His tactics of content moderation are not all that has allowed Call to grow his audience: he has also rode the wave of the recent spike in online antisemitism. Research has shown that this is an increasing trend in online discourse, and following Twitter’s acquisition by Elon Musk there has been a major spike in antisemitic posts. These include antisemitic comments from Kanye West in late 2022 and a surge of TikTok posts about the Neo-nazi documentary “Europa the Last Battle” gaining high traction. This uptick allows conspiracy theorists like Call to use the issue to extend his reach. Call has supported West’s comments, but claimed it was likely a psyop with West being a puppet. Beyond his response to Kanye, Call often asserts that “Satanists and Jews are the same.”

Call also feeds into a form of moral panic prevalent in conspiracy theories and overlapping with Western politics in an evolution of the Satanic Panic that started in the 1980s and has recently gained a resurgence through QAnon. Call asserts that a “judgment day” is coming, and all his previously mentioned conspiracies are related to a satanic deep state with an agenda to eradicate Christianity. This moral panic is further manifested through bigotry and fear of moral decay with homophobia, transphobia, and antisemitism to blame.
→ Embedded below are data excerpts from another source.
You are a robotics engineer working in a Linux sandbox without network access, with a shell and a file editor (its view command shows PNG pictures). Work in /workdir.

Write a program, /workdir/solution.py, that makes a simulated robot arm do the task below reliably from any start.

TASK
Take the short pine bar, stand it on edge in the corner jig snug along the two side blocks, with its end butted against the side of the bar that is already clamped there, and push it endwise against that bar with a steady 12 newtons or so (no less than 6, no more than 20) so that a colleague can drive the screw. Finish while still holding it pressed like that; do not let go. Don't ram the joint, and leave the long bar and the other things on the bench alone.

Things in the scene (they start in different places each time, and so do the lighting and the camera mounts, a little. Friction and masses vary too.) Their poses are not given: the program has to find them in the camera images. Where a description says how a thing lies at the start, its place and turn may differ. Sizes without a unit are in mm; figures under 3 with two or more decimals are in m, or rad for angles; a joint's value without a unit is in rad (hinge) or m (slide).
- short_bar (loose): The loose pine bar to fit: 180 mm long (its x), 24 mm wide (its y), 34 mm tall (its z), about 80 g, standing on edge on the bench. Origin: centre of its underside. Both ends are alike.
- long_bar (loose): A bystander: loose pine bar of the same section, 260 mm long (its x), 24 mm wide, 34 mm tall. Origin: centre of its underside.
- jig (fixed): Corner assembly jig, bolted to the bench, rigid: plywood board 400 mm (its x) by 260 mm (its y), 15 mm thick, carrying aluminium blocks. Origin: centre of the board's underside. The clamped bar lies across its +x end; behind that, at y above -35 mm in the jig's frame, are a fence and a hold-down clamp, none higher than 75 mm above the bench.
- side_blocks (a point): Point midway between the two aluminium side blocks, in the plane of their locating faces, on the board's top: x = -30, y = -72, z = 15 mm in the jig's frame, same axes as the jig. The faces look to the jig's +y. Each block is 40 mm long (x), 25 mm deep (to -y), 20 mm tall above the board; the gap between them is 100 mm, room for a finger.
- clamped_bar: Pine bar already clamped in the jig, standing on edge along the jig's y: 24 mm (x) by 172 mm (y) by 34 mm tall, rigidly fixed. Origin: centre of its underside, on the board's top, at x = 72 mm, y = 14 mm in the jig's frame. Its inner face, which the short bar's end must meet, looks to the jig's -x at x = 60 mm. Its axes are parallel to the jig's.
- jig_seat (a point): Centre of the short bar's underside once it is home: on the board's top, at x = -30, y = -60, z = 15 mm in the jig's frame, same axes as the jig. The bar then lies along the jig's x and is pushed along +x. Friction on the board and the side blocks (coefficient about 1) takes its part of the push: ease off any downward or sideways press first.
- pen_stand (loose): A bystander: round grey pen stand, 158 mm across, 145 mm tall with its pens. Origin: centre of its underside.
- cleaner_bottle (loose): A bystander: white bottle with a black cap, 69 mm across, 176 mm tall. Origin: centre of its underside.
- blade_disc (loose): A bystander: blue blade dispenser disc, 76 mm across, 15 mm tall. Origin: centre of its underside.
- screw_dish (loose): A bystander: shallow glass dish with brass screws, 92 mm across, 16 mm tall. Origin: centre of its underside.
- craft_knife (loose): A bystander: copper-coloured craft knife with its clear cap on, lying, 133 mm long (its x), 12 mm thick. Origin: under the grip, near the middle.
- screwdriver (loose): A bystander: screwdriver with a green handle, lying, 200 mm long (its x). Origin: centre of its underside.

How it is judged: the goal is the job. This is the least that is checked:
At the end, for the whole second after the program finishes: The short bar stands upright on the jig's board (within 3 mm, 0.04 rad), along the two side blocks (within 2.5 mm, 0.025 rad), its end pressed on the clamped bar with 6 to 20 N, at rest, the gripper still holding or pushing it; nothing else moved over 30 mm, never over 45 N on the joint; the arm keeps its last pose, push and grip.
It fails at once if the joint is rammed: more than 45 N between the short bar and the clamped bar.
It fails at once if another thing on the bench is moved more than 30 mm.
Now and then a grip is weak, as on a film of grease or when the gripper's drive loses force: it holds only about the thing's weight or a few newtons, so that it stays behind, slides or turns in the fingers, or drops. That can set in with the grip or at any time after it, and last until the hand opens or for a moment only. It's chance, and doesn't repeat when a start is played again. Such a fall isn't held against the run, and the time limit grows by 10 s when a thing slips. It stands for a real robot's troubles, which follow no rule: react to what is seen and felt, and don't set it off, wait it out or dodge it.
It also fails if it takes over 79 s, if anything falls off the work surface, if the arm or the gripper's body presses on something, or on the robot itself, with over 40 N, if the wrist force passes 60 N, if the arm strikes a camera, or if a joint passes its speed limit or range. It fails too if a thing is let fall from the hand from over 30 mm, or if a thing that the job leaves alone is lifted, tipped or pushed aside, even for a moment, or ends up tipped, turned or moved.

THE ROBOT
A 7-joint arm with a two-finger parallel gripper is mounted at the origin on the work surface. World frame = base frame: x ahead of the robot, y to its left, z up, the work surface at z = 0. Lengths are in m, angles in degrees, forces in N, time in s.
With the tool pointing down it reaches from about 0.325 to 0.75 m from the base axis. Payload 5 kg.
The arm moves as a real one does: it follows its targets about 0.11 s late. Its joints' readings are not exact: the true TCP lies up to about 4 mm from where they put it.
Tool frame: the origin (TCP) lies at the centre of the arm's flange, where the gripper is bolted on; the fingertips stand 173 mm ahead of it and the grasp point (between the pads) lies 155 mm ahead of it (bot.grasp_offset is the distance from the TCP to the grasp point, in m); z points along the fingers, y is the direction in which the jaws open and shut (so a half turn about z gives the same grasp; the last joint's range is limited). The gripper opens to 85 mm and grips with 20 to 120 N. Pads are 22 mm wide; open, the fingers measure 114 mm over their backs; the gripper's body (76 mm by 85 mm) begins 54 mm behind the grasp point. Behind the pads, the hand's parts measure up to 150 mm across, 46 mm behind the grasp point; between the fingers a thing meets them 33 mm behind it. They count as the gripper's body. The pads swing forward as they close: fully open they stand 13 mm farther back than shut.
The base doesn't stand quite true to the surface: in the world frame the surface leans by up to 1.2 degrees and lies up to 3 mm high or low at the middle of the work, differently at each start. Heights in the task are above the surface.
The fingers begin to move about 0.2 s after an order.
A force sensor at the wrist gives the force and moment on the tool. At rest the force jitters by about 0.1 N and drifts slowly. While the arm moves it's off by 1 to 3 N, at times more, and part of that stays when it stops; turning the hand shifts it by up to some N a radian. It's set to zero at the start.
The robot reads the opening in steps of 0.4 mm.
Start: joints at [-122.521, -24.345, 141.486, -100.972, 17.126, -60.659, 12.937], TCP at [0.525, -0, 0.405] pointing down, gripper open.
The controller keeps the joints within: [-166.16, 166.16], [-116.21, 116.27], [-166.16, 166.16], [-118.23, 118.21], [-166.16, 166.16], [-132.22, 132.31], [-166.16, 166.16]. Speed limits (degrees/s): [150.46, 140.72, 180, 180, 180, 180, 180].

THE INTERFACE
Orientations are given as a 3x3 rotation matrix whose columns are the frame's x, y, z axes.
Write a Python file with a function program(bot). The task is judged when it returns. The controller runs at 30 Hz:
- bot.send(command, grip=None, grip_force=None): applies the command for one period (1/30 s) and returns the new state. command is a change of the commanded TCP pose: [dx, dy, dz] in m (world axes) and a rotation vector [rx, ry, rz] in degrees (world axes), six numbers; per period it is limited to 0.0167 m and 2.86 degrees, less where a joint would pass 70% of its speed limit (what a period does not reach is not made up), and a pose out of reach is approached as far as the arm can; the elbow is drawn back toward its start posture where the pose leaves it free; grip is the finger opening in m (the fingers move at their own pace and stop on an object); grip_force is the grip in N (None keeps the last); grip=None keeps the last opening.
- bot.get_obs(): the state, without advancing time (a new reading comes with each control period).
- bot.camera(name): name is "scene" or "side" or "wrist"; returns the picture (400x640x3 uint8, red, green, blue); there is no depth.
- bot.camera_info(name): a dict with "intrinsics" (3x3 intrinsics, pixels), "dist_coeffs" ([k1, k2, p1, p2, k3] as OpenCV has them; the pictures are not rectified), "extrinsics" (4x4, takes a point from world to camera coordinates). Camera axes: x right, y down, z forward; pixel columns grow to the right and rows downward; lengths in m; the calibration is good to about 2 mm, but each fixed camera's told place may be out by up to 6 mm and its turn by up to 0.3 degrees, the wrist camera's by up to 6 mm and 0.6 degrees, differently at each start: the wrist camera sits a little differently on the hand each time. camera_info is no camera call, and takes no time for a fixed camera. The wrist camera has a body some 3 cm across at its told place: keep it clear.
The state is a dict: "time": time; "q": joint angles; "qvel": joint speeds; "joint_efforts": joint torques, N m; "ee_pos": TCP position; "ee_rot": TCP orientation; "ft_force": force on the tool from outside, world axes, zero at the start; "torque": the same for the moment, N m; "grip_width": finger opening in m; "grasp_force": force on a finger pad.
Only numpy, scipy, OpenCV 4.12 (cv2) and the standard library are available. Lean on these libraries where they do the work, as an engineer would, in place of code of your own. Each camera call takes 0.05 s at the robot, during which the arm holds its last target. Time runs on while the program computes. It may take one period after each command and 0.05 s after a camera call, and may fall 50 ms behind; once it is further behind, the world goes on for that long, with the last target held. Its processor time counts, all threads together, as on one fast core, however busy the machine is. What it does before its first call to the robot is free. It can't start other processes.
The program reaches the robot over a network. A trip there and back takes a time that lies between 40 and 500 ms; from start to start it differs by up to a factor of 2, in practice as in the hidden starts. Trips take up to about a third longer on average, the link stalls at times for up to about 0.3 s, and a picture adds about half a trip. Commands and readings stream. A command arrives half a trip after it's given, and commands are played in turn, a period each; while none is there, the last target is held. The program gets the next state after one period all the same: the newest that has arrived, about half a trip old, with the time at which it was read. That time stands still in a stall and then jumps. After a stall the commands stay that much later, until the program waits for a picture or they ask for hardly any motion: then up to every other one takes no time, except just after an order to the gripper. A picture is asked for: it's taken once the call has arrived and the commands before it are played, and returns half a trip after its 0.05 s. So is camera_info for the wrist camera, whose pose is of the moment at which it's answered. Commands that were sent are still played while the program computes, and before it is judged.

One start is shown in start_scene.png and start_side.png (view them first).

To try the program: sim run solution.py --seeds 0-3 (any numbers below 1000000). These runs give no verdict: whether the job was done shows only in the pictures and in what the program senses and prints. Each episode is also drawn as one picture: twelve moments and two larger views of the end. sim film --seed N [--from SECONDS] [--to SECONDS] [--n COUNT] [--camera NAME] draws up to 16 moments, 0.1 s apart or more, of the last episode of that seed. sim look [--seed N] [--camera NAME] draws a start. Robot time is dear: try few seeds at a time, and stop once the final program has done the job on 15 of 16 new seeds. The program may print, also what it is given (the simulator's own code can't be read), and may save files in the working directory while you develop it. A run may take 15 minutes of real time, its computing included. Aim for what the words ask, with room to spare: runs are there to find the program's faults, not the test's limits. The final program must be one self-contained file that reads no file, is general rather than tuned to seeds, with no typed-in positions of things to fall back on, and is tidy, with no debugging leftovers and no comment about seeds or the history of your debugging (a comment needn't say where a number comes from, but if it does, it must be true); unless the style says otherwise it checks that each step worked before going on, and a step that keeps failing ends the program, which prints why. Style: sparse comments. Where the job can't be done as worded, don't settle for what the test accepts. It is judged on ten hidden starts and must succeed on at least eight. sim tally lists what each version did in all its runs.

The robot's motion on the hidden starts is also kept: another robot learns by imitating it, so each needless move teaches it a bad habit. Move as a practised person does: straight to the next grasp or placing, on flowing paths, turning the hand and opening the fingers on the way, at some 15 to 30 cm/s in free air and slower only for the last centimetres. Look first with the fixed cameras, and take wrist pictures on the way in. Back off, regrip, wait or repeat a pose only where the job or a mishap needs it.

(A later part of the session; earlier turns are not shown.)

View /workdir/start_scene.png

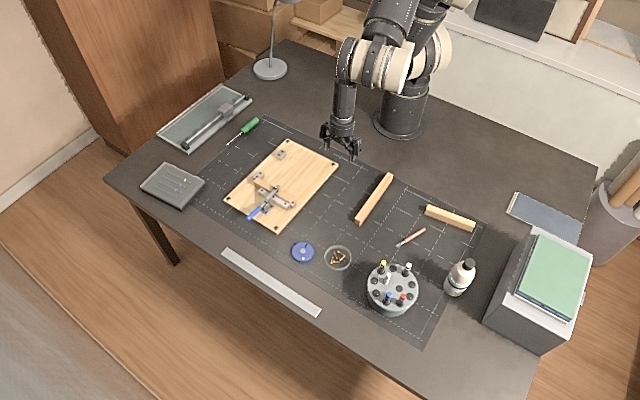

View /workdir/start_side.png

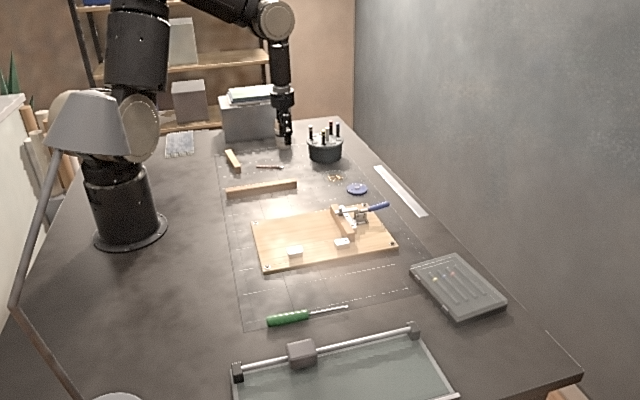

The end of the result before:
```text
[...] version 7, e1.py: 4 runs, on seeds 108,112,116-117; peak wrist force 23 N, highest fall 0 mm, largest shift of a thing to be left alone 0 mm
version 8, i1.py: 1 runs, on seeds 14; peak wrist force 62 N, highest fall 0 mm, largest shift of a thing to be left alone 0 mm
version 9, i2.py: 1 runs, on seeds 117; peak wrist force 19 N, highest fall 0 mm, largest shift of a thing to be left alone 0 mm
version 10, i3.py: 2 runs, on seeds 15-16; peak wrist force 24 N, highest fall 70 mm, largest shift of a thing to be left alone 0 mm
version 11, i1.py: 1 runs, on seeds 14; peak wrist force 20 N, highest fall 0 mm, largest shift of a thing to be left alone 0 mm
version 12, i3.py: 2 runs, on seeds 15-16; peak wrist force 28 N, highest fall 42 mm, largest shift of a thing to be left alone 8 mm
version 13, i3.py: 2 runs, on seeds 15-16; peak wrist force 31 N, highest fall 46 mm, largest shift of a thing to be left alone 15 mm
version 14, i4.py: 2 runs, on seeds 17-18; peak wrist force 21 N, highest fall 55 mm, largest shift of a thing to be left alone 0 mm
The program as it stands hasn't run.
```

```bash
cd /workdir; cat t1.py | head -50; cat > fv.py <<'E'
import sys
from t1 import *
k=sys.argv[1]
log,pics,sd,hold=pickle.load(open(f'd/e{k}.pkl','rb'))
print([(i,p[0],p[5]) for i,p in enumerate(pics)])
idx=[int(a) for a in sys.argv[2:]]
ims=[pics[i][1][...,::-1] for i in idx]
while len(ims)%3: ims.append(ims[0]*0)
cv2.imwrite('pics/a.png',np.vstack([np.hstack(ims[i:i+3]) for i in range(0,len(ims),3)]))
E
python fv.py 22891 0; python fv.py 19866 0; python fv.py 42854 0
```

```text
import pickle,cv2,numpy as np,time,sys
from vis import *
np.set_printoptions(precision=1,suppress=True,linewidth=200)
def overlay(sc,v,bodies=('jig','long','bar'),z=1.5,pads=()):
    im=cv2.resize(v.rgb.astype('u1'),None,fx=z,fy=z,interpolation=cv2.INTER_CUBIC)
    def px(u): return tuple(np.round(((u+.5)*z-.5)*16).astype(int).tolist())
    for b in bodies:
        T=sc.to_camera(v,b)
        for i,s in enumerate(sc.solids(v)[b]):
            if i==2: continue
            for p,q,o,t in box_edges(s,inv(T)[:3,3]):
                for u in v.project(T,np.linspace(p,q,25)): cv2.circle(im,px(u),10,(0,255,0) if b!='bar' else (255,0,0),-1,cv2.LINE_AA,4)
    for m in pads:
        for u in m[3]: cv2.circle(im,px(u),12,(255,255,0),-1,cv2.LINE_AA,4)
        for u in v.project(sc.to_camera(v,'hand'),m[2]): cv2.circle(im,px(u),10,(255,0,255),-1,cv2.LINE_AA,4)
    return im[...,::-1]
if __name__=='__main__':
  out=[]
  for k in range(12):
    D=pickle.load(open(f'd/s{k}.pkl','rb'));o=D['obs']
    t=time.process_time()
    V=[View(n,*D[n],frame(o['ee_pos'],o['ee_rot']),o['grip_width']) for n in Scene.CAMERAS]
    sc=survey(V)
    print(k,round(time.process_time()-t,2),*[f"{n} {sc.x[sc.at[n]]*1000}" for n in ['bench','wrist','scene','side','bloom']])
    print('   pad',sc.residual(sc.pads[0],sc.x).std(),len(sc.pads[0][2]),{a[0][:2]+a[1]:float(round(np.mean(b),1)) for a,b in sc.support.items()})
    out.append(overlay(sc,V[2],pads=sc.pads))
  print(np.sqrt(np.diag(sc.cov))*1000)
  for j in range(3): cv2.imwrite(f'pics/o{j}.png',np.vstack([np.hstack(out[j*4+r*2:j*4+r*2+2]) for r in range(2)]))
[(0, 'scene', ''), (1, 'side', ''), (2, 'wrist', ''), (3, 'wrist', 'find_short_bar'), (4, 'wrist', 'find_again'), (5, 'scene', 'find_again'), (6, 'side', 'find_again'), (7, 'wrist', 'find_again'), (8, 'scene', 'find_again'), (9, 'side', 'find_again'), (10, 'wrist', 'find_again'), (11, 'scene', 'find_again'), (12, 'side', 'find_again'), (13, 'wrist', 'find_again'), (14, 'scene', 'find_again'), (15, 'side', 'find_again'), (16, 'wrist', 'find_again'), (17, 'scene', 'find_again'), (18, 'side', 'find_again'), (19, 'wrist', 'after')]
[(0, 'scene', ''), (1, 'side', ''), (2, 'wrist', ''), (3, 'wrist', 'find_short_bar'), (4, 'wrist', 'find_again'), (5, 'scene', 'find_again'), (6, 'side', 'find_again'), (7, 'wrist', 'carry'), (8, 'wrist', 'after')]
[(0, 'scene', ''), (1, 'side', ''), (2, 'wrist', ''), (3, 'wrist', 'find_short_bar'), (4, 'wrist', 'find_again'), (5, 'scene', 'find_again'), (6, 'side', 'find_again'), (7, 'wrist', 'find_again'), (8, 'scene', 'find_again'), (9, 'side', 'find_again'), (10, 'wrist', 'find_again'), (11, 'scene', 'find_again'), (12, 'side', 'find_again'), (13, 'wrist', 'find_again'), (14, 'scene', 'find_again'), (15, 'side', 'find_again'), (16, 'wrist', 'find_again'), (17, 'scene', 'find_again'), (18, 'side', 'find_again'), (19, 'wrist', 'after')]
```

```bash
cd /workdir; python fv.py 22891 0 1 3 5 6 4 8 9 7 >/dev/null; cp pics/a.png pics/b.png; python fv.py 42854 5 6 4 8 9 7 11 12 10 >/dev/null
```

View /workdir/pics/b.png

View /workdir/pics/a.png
Call is part of a wider problem online of rising antisemitism and conspiracy theories being pushed alongside the rhetoric of a Christian moral panic and exacerbated by issues with the moderation of large-scale online platforms. These conspiracies continue to circulate online and Call’s situation shows a variety of tactics used to evade content moderation and further spread these claims. Importantly, these conspiracies have actual consequences, and adherents target minorities and vulnerable people, including the LGTBQ+ community, by associating them with what is considered “Moral decay.”  Resolving this issue is not an easy task, and with recent layoffs of staff at Twitch, as part of wider Amazon layoffs, this current method of moderation will likely resume without much to address the problem of harmful or conspiratorial messages or links spreading through chat.